Oui et Arendt est une disciple de Heidegger (et l'une de ses détractrices) et donc de Nietzsche. Forcément, nous retrouvons donc cette forme de "domination" dans le désir et l'expression du pouvoir.
J'ai beaucoup aimé ta phrase :
Pour Nietzsche par exemple, l'instinct de survie n'est que l'expression de ce qu'il appelle le désir d'extension du Moi. La première chose que veut l'Homme c'est étendre sa conscience autour de lui et non pas survivre (c'est d'ailleurs ainsi par l'existence d'un alter ego qu'il prend conscience de lui même et souhaite vivre. Il est facile de faire une analogie avec de simples microbes : leur désir de survie est bien inférieur au désir d'extension purement biologique). Les travaux de Arendt tendent à démontrer qu'il y aurait une confusion entre l'existence du "Moi" instinctif et notre instinct de survie. Par extension du Moi, nous n'entendons pas écraser son voisin par la force, mais un rapport bien plus subtile qui peut tout aussi bien être un désir de transmission de savoir, un sentiment amoureux, d'amitié, de peur, de souffrance etc.
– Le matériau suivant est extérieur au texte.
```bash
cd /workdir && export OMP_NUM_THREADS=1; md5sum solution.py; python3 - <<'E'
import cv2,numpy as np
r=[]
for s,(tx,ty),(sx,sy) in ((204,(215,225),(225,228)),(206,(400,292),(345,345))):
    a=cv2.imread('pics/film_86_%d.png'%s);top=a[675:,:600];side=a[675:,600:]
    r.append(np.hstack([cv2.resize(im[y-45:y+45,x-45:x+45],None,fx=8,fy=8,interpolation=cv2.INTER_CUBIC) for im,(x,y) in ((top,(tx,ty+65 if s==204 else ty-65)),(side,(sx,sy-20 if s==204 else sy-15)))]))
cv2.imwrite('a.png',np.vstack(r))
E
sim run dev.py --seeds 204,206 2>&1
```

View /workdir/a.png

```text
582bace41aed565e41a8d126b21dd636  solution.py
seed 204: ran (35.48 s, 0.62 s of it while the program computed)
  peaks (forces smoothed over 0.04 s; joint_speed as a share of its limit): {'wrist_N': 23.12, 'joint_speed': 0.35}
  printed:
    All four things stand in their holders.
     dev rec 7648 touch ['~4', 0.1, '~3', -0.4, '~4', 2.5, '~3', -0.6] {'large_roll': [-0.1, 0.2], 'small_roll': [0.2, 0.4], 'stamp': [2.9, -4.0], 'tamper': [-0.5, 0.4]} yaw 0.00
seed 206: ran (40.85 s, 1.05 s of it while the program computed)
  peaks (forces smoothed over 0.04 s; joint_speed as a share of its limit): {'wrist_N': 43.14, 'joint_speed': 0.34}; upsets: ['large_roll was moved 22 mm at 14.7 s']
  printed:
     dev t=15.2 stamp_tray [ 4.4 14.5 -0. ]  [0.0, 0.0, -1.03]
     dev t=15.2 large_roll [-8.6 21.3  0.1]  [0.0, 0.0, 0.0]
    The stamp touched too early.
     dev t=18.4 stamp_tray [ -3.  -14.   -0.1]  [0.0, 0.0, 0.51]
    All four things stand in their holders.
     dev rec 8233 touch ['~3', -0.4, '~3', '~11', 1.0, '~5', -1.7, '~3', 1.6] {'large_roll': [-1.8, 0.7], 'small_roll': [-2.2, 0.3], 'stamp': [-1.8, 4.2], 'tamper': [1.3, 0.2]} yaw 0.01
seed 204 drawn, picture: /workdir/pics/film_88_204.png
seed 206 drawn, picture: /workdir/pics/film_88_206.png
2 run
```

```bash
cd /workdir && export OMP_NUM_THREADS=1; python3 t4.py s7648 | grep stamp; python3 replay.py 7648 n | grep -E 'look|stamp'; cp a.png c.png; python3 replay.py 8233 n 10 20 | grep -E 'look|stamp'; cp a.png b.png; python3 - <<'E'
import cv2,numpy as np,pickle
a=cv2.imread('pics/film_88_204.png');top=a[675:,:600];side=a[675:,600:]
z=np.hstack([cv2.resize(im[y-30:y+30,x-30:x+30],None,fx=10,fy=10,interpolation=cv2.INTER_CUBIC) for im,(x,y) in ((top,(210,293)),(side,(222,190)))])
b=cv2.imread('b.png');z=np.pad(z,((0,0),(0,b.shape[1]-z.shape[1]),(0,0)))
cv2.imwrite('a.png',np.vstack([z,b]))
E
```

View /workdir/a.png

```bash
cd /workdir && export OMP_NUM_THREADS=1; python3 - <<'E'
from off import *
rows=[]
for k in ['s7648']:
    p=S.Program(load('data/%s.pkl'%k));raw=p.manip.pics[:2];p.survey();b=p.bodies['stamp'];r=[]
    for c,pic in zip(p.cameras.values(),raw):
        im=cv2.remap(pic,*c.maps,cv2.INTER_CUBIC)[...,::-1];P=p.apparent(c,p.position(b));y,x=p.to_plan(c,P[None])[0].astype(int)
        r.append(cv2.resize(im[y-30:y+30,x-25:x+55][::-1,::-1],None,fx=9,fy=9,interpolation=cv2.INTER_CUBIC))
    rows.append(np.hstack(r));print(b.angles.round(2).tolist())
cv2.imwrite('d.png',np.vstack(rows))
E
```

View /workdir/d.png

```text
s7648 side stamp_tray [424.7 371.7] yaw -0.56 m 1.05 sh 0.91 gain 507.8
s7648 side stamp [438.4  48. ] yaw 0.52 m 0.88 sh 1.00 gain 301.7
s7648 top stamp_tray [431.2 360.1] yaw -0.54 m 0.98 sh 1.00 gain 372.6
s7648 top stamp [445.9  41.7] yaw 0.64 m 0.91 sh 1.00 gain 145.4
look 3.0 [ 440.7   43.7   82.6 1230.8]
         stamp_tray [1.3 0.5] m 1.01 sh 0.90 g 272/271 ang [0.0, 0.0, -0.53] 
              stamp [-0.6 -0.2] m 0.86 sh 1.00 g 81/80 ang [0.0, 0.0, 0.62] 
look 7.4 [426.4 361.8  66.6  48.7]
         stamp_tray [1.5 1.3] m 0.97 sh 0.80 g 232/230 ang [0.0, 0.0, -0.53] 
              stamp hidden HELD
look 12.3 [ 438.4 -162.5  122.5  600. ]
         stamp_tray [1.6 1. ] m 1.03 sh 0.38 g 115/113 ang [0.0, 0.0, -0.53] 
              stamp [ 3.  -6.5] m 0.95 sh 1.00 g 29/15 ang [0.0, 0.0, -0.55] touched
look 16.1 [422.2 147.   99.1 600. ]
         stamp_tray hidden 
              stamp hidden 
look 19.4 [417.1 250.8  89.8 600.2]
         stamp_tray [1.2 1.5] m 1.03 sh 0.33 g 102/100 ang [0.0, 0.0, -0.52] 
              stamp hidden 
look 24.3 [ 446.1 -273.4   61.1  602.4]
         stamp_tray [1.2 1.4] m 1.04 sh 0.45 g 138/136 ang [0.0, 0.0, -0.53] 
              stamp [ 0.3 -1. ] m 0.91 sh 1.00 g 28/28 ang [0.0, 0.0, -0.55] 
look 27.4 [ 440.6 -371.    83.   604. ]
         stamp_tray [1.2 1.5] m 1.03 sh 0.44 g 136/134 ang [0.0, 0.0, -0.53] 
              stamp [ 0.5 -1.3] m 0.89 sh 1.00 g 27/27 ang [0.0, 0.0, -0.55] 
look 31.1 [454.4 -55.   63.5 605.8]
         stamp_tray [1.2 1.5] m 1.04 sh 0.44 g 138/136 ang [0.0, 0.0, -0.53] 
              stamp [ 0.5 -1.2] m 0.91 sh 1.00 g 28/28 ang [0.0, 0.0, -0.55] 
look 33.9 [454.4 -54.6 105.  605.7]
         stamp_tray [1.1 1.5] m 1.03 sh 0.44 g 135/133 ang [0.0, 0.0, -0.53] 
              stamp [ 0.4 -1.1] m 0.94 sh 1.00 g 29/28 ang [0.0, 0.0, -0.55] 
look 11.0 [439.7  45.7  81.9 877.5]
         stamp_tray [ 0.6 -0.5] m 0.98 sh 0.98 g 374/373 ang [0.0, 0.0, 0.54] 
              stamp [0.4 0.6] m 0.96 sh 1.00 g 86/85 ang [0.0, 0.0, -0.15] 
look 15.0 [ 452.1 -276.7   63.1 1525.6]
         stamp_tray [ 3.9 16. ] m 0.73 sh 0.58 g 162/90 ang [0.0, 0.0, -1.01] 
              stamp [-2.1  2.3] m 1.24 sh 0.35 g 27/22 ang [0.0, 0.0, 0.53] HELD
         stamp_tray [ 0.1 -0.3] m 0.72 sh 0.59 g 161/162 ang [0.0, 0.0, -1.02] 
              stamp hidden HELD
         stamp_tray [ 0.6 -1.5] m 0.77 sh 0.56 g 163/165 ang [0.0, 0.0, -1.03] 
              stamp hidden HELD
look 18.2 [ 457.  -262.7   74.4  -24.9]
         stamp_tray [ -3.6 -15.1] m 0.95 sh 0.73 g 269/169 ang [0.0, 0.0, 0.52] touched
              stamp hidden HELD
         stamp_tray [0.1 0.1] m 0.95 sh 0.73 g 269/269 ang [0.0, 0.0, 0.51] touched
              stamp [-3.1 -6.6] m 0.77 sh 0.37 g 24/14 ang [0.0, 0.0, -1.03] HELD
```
L'interprétation de ce cas particulier (celui de Eichmann) devient parfaitement logique. Il ne semble pas illogique qu'un individu affublé de folie soit en réalité parfaitement logique dans sa vision du monde et pire encore puisse parfaitement en arriver à mettre fin à sa propre vie car il n'arrive pas à exprimer ce désir d'extension. Pour moi, l'approche naturaliste de la philosophie, permet de montrer qu'en réalité il existe des phénomènes fondamentaux qui sont "au dessus" (improprement) de l'instinct. (Pour relier ça à la biologie, il existe les théories sur la néoténie qui indique que l'être humain naît de manière prématurée ce qui lui assure une plus grande adaptabilité et une plus grande souplesse évolutive. Il ressent alors un besoin de communication pour évoluer pleinement. Cette hypothèse biologique rejoint l'hypothèse du désir du Moi à s'étendre. Je trouve d'ailleurs peu de travaux qui mêlent ces visions biologiques et des idées philosophiques. De même je parlais de bactéries tout à l'heure, mais l'ensemble du vivant semble suivre cette règle plus importante que la survie : l'extension. Darwin a négligé cette hypothèse malheureusement)Car dans les travaux de Arendt, en particulier sur le cas Eichmann, on se rend compte que les personnes qui ont effectué les pires atrocités ne regrettent rien. Ils ont été "câblés", et ce "câblage" constitue leur réel à eux, leur épistémè individuel, leur monde; et s'ils acceptent de s'être trompé, alors tout s'écroule, ce qui en terme darwinien de survie, est impossible pour un organisme vivant.
Donc oui, les mécanismes de la peur s'appliquent à toutes les strates de la société. C'est un problème philosophique et pas simplement politique. Je partage totalement ta conclusion. C'est pour cette raison que j'indiquais justement que l'origine et les causes ne peuvent pas s'arrêter à un simple business; il est nécessaire pour en comprendre les rouages, de comprendre le développement de la conscience de l'Homme et pourquoi il use de cette peur pour acquérir le pouvoir. Tant qu'on ne s'interroge pas sur ces questions, ce n'est que de la logique simple qui saute de conséquences en conséquences. D'ailleurs c'est ce que le reportage de France 2 m'a laissé comme goût.